Turning to the failure of the Parole Board to consider the sentencing minutes, the Court is mindful of cases which have vacated parole determinations where the Parole Board failed to consider the inmate’s sentencing minutes.
In this instance, the respondent has submitted a document dated from the County Clerk and Clerk of the Supreme Court of Nassau County, in which she certifies that the minutes of petitioner’s sentencing cannot be located after a thorough search.

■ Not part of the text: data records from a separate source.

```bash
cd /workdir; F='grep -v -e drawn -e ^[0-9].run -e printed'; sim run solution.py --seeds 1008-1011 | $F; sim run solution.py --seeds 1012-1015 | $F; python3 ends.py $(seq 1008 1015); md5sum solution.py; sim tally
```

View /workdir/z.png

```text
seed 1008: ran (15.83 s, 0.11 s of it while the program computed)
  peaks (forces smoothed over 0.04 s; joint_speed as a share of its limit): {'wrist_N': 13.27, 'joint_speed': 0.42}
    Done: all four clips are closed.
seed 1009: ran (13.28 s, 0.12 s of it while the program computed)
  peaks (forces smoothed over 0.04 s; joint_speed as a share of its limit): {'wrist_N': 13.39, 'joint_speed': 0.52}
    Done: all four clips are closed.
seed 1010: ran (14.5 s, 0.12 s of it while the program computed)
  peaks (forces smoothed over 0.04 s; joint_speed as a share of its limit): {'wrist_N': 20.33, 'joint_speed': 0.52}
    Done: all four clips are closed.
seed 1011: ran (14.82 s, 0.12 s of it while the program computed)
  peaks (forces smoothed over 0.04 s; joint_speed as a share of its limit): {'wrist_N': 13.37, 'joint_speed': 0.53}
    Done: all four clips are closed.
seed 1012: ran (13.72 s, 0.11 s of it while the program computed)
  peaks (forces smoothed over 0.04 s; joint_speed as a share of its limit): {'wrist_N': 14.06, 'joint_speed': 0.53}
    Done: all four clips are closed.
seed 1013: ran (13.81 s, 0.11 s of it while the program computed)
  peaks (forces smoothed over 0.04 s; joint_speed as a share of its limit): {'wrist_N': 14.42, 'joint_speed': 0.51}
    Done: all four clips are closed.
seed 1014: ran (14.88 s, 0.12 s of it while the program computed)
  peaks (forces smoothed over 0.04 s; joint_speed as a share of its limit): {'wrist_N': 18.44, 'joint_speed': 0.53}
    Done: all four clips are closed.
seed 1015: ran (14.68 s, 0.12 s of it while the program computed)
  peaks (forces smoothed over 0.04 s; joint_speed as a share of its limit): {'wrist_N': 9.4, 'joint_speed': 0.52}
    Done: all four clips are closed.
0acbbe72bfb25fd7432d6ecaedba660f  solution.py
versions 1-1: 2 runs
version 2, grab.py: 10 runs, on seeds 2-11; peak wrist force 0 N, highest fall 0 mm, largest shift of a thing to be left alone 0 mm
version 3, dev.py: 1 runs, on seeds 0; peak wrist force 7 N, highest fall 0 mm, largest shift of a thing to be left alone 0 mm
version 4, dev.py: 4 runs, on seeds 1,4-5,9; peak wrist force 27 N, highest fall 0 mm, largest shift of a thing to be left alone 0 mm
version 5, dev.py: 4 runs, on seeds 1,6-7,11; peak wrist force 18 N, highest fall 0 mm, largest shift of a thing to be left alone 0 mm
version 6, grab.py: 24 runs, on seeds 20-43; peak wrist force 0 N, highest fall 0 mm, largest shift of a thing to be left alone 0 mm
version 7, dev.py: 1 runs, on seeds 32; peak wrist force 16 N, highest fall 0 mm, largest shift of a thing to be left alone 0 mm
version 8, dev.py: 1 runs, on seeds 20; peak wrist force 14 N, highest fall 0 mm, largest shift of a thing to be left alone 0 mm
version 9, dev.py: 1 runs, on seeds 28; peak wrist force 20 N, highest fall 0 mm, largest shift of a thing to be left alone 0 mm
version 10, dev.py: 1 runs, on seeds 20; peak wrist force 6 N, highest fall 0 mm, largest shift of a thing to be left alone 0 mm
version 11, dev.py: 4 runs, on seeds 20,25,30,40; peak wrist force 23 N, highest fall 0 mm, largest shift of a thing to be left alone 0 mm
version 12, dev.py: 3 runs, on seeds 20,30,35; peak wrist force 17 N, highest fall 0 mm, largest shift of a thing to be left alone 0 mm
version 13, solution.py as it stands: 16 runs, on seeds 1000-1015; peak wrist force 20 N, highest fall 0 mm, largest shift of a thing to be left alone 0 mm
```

The Court is thus confronted with a situation where the Division of Parole has failed in its obligation, apparently over a substantial number of years, to obtain a copy of the petitioner’s sentencing minutes. What renders the situation all the more egregious is that the sentencing minutes are no longer available and cannot be obtained. In the Court’s view the determination of the Parole Board was procedurally flawed in that it did not consider the sentencing minutes; and was not informed that the sentencing minutes are no longer available. The Court finds that the matter should be remanded to the Parole Board for a de novo parole interview. The Parole Board should be advised of the foregoing. It should make a finding with regard to whether the sentencing minutes are no longer available and cannot be obtained. In the event that the Parole Board finds that the sentencing minutes are no longer available and cannot be obtained, then it should make a separate finding, if it be the case, that there is no evidence in the record which indicates that the sentencing judge made a sentencing recommendation adverse to the petitioner.

The Court has reviewed petitioner’s remaining arguments and finds them to be without merit.
Accordingly, the court granted the petition to the extent that the matter be and hereby is remanded to the Parole Board for a de novo parole interview in keeping with this decision.